Citizens for Balanced Use v. Maurier

Citizens for Balanced Use v. Maurier, 2013 MT 166 (June 19, 2013) (7-0) (McGrath, C.J.; Rice, J., concurring)

Issue: Whether the district court properly issued a preliminary injunction on the basis that the Department of Fish, Wildlife & Parks had violated § 87-1-216, MCA, by transferring bison to the Ft. Peck Reservation.
Short Answer: No. Tribal lands are not “private or public lands in Montana,” and the statute therefore does not apply.

Facts: Section 87-1-216, MCA, designates Yellowstone bison as a species requiring disease control, and other wild buffalo” as a “species in need of management.” Subsection (4) provides that DFWP “may not release, transplant, or allow wild buffalo or bison on any private of public land in Montana that has not been authorized for that use by the private or public landowner.” It requires DFWP to develop and adopt a management plan before any wild buffalo under the department’s jurisdiction are released or transplanted onto “private or public land in Montana.” § 87-1-216(5). DFWP must hold a public hearing in the “affected county or counties,” and provide for public comment. § 87-1-216(6).

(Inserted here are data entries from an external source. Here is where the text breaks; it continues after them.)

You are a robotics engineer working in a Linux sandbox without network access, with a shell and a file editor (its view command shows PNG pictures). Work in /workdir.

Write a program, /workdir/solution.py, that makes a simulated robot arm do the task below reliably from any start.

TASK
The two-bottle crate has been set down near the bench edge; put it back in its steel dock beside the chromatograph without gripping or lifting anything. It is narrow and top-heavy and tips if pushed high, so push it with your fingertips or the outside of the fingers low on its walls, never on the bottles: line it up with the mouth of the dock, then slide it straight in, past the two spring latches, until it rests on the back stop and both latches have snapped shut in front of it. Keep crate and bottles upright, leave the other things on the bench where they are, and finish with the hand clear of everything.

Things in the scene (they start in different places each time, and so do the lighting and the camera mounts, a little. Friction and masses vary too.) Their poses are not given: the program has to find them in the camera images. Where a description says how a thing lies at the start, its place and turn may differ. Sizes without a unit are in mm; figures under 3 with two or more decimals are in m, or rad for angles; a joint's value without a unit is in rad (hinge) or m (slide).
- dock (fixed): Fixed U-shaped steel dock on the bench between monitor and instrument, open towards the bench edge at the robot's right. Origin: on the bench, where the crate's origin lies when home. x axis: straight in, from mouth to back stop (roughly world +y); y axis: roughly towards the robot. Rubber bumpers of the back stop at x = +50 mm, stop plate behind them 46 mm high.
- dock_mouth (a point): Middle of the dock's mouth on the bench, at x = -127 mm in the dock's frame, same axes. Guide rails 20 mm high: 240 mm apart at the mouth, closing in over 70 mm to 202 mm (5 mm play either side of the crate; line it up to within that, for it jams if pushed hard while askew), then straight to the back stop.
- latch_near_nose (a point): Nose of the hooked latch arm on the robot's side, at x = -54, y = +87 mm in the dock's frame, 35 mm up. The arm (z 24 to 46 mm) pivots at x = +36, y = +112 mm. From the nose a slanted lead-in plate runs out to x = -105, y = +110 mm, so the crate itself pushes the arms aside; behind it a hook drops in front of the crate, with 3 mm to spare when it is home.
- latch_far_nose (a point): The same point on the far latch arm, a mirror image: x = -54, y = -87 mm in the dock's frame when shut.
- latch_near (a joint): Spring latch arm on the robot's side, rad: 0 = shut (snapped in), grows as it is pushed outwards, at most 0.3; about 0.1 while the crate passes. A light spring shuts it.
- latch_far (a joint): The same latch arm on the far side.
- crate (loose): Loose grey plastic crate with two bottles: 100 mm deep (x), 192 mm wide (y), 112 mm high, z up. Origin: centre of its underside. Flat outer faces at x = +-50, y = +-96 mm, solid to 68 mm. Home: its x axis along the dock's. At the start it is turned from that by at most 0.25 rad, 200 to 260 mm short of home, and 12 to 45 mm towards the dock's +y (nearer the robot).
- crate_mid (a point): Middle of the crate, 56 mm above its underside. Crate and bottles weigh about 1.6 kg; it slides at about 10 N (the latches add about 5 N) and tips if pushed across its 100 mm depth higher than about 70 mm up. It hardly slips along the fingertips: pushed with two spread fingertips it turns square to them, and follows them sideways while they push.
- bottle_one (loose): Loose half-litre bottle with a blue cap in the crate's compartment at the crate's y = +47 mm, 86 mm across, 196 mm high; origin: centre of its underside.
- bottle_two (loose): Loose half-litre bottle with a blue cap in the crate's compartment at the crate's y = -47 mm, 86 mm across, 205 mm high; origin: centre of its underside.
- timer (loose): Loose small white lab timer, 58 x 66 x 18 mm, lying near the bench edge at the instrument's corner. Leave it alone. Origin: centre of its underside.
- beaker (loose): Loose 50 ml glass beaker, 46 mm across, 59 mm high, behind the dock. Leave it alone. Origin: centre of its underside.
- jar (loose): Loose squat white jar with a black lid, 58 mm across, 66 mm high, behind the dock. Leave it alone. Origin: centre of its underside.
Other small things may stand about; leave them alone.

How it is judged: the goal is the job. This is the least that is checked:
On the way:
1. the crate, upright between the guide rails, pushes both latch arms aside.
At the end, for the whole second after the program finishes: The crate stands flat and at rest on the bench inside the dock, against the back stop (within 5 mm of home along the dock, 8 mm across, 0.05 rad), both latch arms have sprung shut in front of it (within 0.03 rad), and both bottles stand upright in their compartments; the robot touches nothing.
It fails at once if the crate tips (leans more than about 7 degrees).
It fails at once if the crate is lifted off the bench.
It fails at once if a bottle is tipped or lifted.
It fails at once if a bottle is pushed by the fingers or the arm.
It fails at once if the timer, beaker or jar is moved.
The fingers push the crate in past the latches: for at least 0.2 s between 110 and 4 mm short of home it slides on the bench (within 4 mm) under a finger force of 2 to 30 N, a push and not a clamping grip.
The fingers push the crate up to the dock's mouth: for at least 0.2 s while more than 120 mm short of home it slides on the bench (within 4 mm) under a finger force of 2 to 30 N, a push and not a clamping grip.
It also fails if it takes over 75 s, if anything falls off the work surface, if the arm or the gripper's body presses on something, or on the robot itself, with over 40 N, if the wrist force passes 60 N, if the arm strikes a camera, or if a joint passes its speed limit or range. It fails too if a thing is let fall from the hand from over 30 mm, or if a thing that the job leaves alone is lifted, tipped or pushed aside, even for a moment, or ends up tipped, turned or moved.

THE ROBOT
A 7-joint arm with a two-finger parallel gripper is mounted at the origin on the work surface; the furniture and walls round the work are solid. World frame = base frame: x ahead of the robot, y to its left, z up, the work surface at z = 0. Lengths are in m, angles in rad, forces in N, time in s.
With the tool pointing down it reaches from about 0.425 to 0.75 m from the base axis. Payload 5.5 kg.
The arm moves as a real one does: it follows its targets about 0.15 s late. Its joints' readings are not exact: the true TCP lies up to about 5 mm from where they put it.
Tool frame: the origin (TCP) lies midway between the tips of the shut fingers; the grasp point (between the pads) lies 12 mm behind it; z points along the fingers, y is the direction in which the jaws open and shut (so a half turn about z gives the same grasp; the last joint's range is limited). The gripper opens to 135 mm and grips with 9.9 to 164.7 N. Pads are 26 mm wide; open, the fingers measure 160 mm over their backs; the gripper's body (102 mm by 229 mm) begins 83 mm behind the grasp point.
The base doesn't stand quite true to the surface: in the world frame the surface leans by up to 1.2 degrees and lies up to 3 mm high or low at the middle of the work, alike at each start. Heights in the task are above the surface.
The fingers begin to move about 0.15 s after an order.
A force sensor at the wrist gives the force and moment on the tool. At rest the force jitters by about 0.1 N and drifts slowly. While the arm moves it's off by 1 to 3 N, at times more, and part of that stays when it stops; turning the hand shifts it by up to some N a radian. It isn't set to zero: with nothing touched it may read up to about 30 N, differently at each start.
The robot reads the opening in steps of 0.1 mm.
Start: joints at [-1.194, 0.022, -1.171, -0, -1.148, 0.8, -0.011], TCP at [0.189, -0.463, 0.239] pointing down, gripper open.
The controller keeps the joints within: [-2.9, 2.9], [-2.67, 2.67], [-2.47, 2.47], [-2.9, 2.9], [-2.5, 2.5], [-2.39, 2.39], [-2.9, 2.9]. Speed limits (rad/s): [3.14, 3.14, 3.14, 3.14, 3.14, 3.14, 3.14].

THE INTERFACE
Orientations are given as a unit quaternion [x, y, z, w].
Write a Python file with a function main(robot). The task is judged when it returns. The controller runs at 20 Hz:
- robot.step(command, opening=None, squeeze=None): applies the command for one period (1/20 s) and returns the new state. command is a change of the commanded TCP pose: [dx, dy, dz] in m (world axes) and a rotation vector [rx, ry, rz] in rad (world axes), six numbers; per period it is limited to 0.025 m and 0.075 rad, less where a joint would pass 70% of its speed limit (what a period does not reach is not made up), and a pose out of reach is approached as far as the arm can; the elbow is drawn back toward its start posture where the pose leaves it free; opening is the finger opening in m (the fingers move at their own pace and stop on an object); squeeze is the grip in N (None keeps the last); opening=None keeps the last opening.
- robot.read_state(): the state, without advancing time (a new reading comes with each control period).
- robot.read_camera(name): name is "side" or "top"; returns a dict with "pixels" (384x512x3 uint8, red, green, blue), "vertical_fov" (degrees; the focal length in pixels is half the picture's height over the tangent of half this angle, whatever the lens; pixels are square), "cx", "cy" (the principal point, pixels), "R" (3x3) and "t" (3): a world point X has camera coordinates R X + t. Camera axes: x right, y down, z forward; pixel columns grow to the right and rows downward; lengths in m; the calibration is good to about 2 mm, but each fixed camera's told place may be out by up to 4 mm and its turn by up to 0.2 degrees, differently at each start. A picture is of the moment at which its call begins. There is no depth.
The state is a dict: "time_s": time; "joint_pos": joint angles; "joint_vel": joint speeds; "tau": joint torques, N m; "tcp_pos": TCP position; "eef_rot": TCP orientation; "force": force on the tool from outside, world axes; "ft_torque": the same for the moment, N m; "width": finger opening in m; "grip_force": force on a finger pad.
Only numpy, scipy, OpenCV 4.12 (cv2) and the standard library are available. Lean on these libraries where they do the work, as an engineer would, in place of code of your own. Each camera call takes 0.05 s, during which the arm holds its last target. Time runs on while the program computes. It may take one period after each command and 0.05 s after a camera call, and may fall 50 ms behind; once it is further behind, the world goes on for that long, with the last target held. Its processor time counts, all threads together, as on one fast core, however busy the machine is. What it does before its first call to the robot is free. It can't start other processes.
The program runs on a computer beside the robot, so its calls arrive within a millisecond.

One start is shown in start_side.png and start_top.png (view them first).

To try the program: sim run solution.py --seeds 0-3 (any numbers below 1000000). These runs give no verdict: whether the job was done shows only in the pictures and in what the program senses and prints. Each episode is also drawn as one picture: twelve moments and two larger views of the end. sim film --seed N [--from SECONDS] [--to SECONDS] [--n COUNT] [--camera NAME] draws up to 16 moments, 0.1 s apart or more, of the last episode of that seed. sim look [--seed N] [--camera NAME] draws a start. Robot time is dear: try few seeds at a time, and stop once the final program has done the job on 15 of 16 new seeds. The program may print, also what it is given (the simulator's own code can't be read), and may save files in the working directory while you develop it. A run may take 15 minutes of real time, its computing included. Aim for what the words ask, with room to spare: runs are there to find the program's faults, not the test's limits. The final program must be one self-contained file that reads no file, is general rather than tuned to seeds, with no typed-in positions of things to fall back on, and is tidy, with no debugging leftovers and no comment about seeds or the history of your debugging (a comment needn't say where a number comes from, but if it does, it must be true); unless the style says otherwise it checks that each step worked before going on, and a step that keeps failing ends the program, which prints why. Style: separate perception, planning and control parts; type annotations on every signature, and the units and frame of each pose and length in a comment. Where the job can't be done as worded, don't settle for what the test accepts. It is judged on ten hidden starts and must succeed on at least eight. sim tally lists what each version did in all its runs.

In 2004, the DFWP, National Park Service, and federal Animal and Plant Health Inspection Service began a quarantine program to isolate and study bison that migrated out of Yellowstone Park into Montana. The goal was to create a brucellosis-free herd that could eventually be relocated. DFWP established a quarantine facility just north of Yellowstone in 2005. In 2011, after five years of quarantine and testing, the DFWP considered relocating 60 bison from the quarantine facility. It released a draft environmental assessment in September 2011. In December 2011, it decided to transfer the animals to an existing 4800-acre pasture on the Ft. Peck Reservation in northeastern Montana, and to eventually transfer half of those animals to the Ft. Belknap Reservation, once suitable pasture is established there.

DFWP entered into a Memorandum of Understanding with the Ft. Peck Tribes on March 16, 2012, and most of the bison were transported to the reservation three days later. Under the MOU, the tribes agreed to continue the quarantine testing, adequately fence the animals, act within 72 hours to return any escaped bison, and maintain insurance to cover damages caused by escapes. Half of the animals are to be shipped to Ft. Belknap as soon as adequate facilities are built there.

Procedural Posture & Holding: Plaintiffs filed suit in January 2012, challenging the DFWP action and seeking to enjoin the bison transport. They applied for a TRO against the March 19, 2012 shipment of bison, but the district court denied the application because of procedural defects. Plaintiffs filed a new application on March 22, after the final shipment of bison to Ft. Peck had taken place. Subsequently, the district court held a hearing and issued a preliminary injunction. The state and intervenor defendants appeal, and the Supreme Court reverses.

Reasoning: A preliminary injunction is designed to maintain the status quo and prevent irreparable injury from occurring while a case is litigated. It is not available to restrain an act already committed.

The district court concluded DFWP violated § 87-1-216, MCA, by transferring the bison to Ft. Peck without consent of the affected landowners, and without having first adopted a management plan. The bison had already been transferred, and the Plaintiffs did not seek removal of the bison from Ft. Peck.

The statute applies when “wild buffalo or bison” are relocated to “private or public land in Montana.” A wild buffalo or bison “has not been reduced to captivity and is not owned by a person.” § 81-1-1-01(6); § 87-2-101(1). The quarantined bison have been captive for many years and are arguably not wild buffalo or bison. However, the parties did not raise this issue and it was not addressed by the lower court.

The district court concluded that the plain meaning of “public or private land in Montana” included tribal lands. The Supreme Court disagrees. Reservations and tribal lands are neither public nor private property. The Montana Legislature has enacted many statutes expressly referencing tribes. The lack of such reference in § 87-1-216 means the legislature did not intend the statute to apply to the transfer of quarantined bison to tribal lands.

Additionally, the balance of equities does not favor the Plaintiffs.

Justice Rice’s Concurrence: Any ambiguity in § 87-1-216 is resolved by the legislative history. During the floor debate, the House sponsor said that the statute “would have no effect on the tribe’s ability to receive buffalo” from FWP. ¶ 33. Nonetheless, “For a department of state government to deploy state resources pursuant to a contract it has entered while having no idea to what judicial forum it can turn to ensure that the contractual obligations made to the state will be enforced, and the state’s interest protected, is no less than maladministration.” ¶ 34.